Wolfram syndrome is a prototypical disease of endoplasmic reticulum (ER) stress that is rare, progressive, and monogenic and is characterized by childhood-onset diabetes mellitus, optic nerve atrophy, deafness, diabetes insipidus, and neurodegeneration. There are currently no drugs approved for Wolfram syndrome, and many people with the disease die prematurely with severe neurological disabilities.
The FDA previously granted AMX0035 Orphan Drug Designation for the treatment of Wolfram syndrome in 2020. The EMA grants Orphan Drug Designation status for products intended for the treatment, prevention, or diagnosis of rare, life-threatening, or chronically debilitating conditions where the product may represent a significant benefit over existing treatments.
“Wolfram syndrome is considered a prototypical endoplasmic reticulum (ER) stress disorder because of the clear link between WFS1 mutations and ER stress. AMX0035 is believed to target ER stress and mitochondrial dysfunction.”

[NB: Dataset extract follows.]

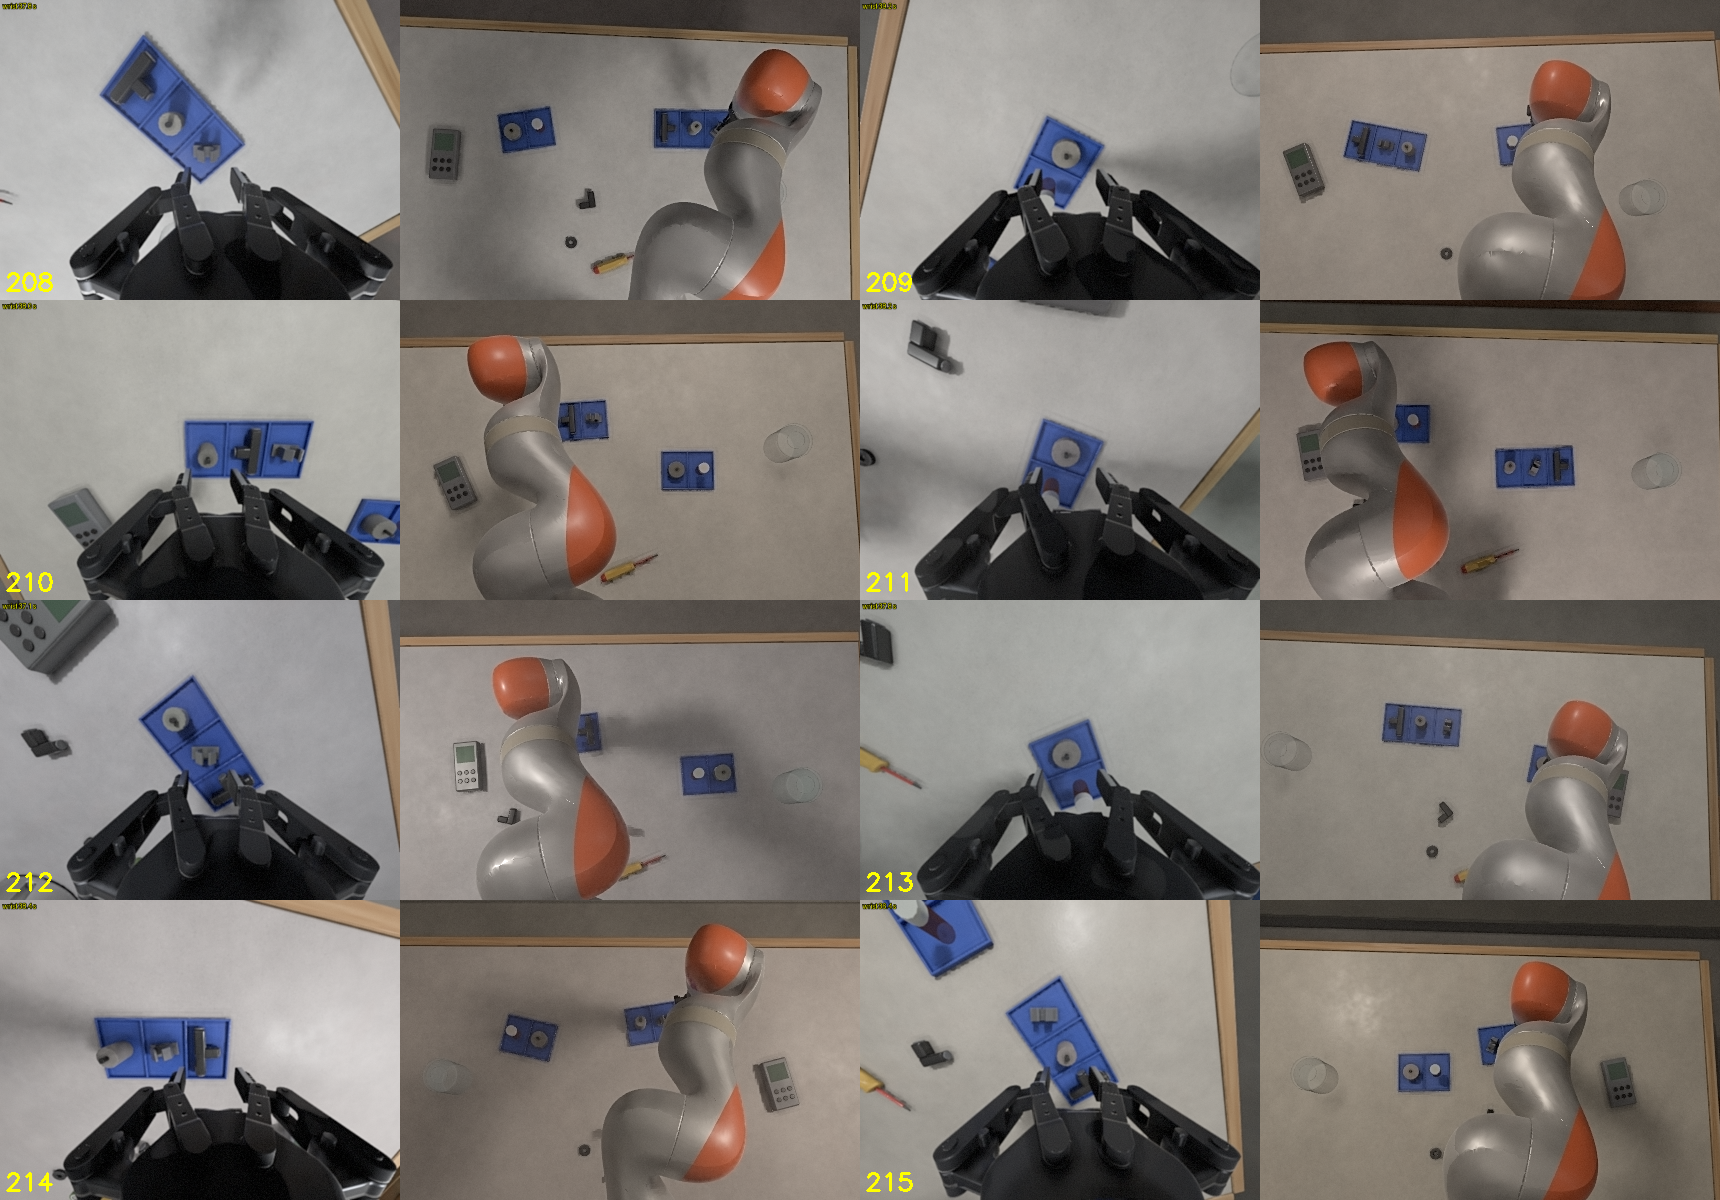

Amylyx recently presented positive data from an interim analysis of its Phase 2 HELIOS study, including eight participants with Wolfram syndrome assessed at Week 24, which demonstrated that AMX0035 improved pancreatic function and glycemic control, as measured by C-peptide, HbA1c, and other markers of glucose metabolism. All eight participants met prespecified responder criteria showing either improvement or stabilization of disease according to both the Patient Reported Global Impression of Change (PGIC) and the Clinical Reported Global Impression of Change (CGIC) scales. The majority of participants reported some improvement in vision. In Wolfram syndrome, progressive decline and worsening of outcomes would have been expected on all measures, so disease improvement or stabilization alone is clinically meaningful. AMX0035 was generally well tolerated in all participants. The Company anticipates reporting topline data from all 12 participants at Week 24 this fall.
“Wolfram syndrome is a disease where there are well-defined measurable biomarkers, rigorous supporting preclinical data, and clear rationale for our potential therapy based on its mechanism of action. Specifically, Wolfram syndrome is considered a prototypical endoplasmic reticulum (ER) stress disorder because of the clear link between WFS1 mutations and ER stress. AMX0035 is believed to target ER stress and mitochondrial dysfunction,” said Endocrine Society member Camille L. Bedrosian, MD, chief medical officer at Amylyx. “The interim data from HELIOS showed stabilization or even improvement across key outcomes at Week 24. HELIOS follows strong preclinical research with data showing clear effects in cellular and animal models. We look forward to reporting topline data from all participants at Week 24 this fall. We aim to address an urgent unmet medical need, given there are no approved treatment options for Wolfram syndrome.”